Depuis 2016, le Tchad a significativement amélioré son climat des affaires. La crise actuelle n’est pas seulement conjoncturelle, elle est aussi structurelle. C’est pourquoi nous avons engagé des réformes. Nous avons par exemple adopté une ordonnance-loi pour encadrer le partenariat public-privé afin de garantir les investissements privés. C’est dire que nous travaillons à l’amélioration du climat des affaires.

La dévaluation est une décision de politique monétaire. Aujourd’hui (…) la question n’est pas à l’ordre du jour

Fin décembre, lors du sommet de Yaoundé, les six États membres de la Cemac se sont engagés à mettre en œuvre des mesures d’urgence pour redresser leurs finances et remettre à flot les réserves de change de la communauté. Pourquoi ces engagements n’ont-ils pas été respectés ?

Le comité ministériel de l’Union monétaire de l’Afrique centrale a constaté que, huit mois après le sommet de Yaoundé, les pays membres de la Cemac ont pris leurs responsabilités.

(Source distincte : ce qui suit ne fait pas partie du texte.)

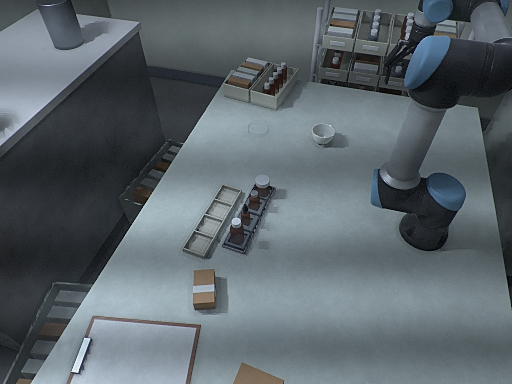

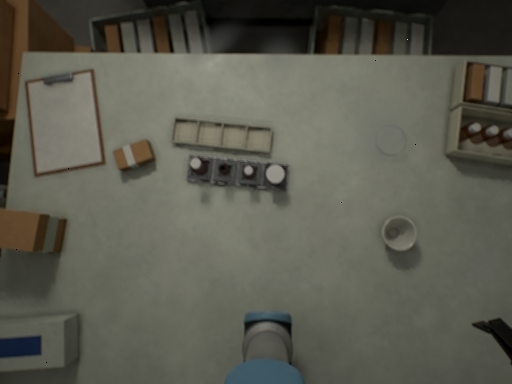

Les indicateurs macroéconomiques montrent que leurs économies repartent, avec l’appui du FMI. Je dirais donc que ces engagements sont en train d’être respectés.

La dévaluation du franc CFA de l’Afrique centrale fait l’objet de rumeurs. Qu’en est-il exactement ?

La dévaluation est une décision de politique monétaire. Aujourd’hui, les indicateurs économiques ne permettent pas aux chefs d’État de la sous-région ni à leur partenaire français d’en parler sérieusement. La question n’est pas à l’ordre du jour.